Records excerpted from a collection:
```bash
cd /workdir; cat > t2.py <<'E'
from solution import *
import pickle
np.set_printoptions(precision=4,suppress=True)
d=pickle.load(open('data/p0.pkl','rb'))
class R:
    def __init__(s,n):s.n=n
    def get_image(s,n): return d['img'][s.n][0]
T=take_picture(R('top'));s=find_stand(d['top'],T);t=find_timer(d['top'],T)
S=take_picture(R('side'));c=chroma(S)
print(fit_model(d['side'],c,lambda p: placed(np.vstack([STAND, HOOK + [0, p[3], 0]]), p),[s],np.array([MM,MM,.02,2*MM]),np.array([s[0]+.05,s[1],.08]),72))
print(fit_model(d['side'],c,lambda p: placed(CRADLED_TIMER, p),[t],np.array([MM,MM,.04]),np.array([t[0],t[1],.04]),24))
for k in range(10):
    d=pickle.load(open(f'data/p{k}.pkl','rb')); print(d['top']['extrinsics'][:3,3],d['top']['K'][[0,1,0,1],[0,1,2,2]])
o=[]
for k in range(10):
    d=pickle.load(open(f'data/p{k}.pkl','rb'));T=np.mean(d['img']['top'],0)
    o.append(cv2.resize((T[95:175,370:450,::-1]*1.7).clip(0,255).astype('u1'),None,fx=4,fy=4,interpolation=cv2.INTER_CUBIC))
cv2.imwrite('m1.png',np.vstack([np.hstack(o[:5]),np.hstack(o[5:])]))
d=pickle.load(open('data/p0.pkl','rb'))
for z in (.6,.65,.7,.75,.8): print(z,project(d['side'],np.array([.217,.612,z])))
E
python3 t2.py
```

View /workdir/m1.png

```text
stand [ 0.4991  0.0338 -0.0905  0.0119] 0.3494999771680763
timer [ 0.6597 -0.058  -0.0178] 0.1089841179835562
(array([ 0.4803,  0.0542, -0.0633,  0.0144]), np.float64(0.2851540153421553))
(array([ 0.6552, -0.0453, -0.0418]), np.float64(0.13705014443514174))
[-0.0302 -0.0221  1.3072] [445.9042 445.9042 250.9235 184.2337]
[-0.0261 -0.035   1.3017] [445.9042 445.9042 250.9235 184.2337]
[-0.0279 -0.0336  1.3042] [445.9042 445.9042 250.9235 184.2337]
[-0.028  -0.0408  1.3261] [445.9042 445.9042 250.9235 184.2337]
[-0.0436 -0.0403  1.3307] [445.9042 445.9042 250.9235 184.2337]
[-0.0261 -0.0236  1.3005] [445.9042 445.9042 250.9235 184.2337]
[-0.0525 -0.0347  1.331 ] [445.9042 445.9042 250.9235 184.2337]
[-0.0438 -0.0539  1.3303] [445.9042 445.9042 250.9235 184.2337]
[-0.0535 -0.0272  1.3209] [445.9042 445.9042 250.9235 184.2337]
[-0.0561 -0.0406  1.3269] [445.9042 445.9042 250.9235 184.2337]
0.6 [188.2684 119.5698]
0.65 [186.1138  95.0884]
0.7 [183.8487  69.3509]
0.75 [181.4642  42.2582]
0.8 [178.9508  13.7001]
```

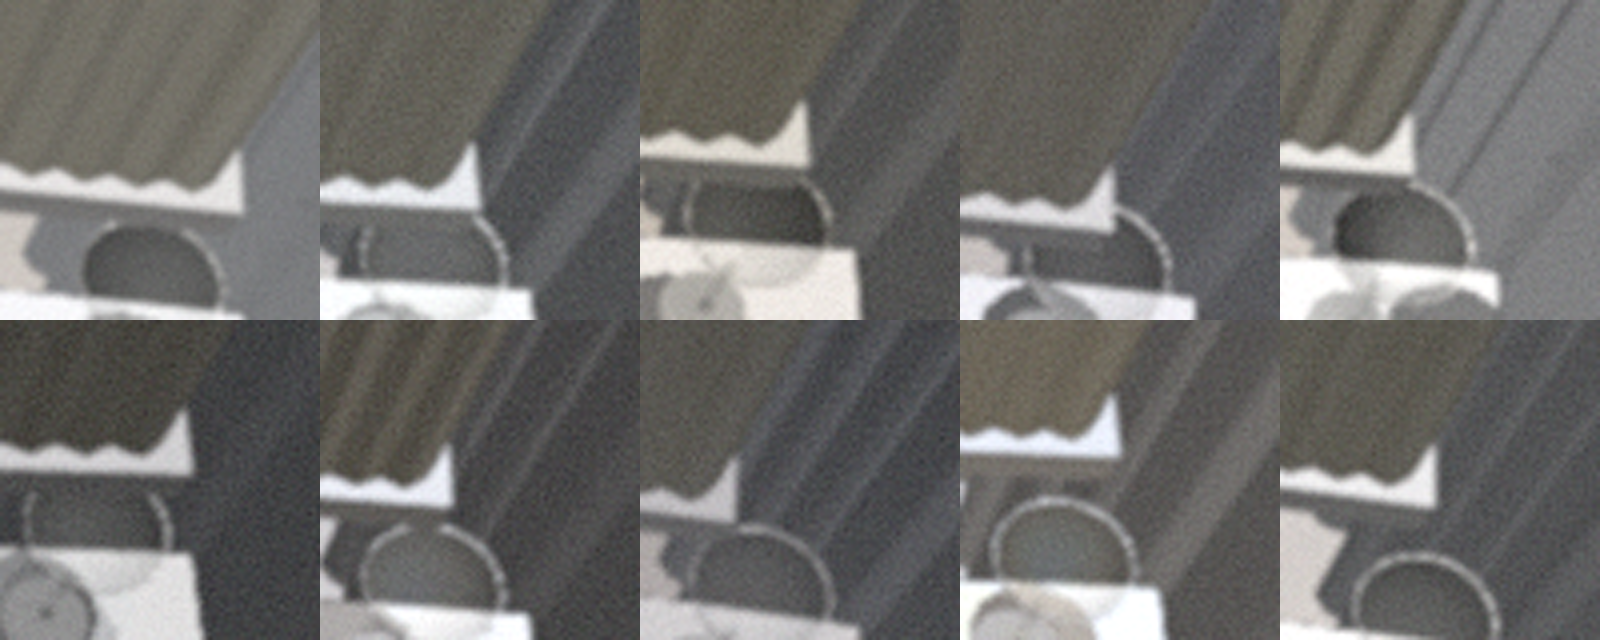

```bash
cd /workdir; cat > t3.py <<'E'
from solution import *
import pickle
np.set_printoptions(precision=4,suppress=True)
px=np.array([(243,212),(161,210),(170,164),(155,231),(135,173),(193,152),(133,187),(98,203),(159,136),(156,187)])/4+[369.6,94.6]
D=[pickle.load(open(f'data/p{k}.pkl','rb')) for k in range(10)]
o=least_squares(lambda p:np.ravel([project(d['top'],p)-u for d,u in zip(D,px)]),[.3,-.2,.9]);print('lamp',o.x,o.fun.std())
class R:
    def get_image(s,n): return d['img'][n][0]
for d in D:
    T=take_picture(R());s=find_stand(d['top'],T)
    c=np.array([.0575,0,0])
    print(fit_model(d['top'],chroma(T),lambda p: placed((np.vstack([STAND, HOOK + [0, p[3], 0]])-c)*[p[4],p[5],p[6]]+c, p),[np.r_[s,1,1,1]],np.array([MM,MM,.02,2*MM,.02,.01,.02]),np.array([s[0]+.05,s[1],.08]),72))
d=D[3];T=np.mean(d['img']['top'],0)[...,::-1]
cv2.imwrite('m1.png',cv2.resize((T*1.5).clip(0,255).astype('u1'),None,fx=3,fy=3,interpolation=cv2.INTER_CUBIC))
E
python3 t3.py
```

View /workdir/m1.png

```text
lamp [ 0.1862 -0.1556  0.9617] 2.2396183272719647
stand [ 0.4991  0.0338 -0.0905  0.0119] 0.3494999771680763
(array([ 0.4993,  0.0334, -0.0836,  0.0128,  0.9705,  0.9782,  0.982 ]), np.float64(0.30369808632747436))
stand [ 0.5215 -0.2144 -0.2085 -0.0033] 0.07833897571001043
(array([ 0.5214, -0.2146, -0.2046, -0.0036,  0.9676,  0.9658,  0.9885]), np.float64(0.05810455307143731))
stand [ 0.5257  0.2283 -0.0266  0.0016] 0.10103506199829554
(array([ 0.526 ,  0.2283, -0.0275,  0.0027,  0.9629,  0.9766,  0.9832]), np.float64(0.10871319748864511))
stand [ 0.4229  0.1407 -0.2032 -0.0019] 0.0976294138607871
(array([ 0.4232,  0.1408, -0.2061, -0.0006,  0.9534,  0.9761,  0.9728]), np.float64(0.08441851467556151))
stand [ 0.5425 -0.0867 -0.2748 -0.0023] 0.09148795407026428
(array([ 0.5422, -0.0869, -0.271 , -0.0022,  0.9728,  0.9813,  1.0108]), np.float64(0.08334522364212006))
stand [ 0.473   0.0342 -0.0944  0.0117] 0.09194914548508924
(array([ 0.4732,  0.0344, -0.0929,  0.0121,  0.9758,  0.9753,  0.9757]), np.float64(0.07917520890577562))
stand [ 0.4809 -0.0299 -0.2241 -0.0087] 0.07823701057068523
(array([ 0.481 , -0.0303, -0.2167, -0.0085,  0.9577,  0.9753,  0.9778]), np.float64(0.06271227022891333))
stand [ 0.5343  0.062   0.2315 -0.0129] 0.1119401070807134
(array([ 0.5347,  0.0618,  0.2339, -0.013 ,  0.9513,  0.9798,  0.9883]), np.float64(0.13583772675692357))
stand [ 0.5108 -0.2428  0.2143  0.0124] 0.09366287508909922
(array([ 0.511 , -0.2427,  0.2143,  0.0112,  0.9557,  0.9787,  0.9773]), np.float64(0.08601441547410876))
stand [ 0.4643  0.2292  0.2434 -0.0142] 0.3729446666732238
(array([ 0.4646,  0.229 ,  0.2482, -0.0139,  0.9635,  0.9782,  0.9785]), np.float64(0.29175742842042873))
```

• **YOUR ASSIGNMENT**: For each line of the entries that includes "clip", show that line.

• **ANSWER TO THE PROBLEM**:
    o.append(cv2.resize((T[95:175,370:450,::-1]*1.7).clip(0,255).astype('u1'),None,fx=4,fy=4,interpolation=cv2.INTER_CUBIC))
cv2.imwrite('m1.png',cv2.resize((T*1.5).clip(0,255).astype('u1'),None,fx=3,fy=3,interpolation=cv2.INTER_CUBIC))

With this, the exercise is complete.